The results of this study suggested that adaptations to strength training are greater at the time of the day at which training was performed than at other times. However, it is difficult to explain why greater increases seem to occur at the hour during which strength training is regularly performed, because the training effect represented by the increase in P_peak, P_mean, SJ, CMJ, and 1RM is the sum of many different physiological processes.

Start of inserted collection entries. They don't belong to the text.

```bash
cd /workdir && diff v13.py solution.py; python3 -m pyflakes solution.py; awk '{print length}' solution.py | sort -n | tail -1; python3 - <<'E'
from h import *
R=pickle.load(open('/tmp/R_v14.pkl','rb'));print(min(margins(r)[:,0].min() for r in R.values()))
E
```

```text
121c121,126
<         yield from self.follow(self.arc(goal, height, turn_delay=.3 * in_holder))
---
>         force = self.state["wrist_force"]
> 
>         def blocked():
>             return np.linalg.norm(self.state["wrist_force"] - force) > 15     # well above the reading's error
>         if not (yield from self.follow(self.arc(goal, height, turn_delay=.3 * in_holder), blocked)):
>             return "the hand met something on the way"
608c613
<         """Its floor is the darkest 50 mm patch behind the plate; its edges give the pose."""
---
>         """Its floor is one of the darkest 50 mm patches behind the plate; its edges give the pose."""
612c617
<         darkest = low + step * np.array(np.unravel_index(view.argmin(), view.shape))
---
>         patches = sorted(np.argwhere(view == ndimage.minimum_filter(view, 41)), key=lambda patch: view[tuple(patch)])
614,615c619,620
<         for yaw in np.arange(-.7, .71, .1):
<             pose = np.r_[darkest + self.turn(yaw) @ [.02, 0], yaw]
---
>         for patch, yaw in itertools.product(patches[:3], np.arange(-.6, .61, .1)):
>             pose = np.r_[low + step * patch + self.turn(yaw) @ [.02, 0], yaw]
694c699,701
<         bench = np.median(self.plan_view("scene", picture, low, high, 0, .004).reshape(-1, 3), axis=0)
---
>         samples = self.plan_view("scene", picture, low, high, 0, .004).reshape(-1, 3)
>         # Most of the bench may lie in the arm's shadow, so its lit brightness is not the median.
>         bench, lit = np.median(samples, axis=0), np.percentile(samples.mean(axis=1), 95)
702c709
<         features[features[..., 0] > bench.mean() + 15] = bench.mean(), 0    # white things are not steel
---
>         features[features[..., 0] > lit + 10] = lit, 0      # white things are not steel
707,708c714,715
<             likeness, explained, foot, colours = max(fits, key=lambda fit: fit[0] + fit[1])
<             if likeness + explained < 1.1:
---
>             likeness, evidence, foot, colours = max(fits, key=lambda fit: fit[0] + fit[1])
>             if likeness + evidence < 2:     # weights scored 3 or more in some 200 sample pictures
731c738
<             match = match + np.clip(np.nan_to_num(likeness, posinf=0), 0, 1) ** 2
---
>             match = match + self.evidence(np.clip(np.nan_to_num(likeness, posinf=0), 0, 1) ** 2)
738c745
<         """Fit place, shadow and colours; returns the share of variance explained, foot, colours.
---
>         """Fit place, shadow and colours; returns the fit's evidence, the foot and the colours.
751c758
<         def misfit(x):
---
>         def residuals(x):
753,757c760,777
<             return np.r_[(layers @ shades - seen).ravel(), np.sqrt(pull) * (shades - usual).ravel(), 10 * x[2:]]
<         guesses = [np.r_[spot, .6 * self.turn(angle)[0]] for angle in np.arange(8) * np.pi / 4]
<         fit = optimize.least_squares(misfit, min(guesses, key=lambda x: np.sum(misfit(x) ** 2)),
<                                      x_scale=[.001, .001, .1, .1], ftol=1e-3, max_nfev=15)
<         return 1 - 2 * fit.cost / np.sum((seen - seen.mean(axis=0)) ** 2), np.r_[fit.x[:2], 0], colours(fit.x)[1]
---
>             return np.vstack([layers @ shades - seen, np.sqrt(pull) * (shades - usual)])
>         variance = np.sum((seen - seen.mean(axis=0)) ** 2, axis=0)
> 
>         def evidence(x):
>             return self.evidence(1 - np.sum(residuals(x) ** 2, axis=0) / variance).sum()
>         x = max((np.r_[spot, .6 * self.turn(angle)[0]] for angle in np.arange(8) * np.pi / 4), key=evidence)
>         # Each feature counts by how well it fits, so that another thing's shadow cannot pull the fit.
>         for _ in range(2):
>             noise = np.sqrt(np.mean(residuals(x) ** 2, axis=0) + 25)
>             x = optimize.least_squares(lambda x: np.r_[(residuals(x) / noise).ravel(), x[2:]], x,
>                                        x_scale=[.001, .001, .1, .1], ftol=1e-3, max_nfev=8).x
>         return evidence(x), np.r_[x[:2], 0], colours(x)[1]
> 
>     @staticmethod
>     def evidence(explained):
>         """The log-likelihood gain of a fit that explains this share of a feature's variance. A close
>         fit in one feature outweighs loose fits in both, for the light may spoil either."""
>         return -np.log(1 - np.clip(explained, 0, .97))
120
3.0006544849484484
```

Diurnal variations in response to exercise have been shown by body temperature because it relates to metabolism and by-products of the neurohormonal system, such as cortisol (⁷) and catecholamine (²⁴). Bird and Tarpenning (⁵) suggested that plasma concentrations of testosterone and cortisol were higher after evening strength training than after morning strength training. Sedliak et al. (¹⁹) observed that the MTG showed a significant decrease in the serum cortisol concentrations, after 10 weeks of strength training, in the morning, whereas both ETG and CG showed persisting higher morning serum cortisol concentrations after training. Recently, Sedliak et al. (¹⁸) failed to show any adaptation to strength training at a specific time of the day, in electromyography of the knee extensors in men during unilateral isometric knee extension peak torque. They concluded that peripheral rather than neural adaptations are the main source of temporal specificity in strength training. More recently, Sedliak et al. (¹⁷) observed that the magnitude of muscular hypertrophy (quadriceps femoris cross-sectional areas and volume) did not differ between morning and evening training.

Among the factors frequently presented in the literature to explain the diurnal variation in muscular power, some authors have postulated the hypothesis of a causal link between core temperature and muscular power fluctuation (^4,13). In agreement, our results showed a significant diurnal increase in the oral temperature at rest before and after training in the MTG and ETG. However, the results of this study showed that, in the MTG, diurnal fluctuations in anaerobic performances disappeared after the training program. These results suggested that the diurnal fluctuation in oral temperature is not the only explanation of the time-of-day effects on anaerobic performances. This observation was in accordance with data of Martin et al. (¹²), who observed that the diurnal fluctuations in muscle strength persisted despite an artificial heating of the adductor pollicis muscle by 5°C in the morning.

Practical Applications

In summary, our results suggested that adaptation to strength training is greater at the time of the day during which training was performed than at other times. Thus, strength and power athletes required to compete at a certain time of the day (e.g., morning qualifications) may be advised to coincide physical preparation with the time of the day at which one's critical performance is programmed. This is an important because it implies that all training sessions cannot be programmed throughout the day without taking into consideration the time of the day of the competitive event. Further research is needed to confirm the present results and to reveal the possible central or peripheral origin, or both, of the diurnal fluctuation in strength training effects.

Acknowledgments

The authors wish to express their sincere gratitude to all the participants in this study for their maximal effort and cooperation.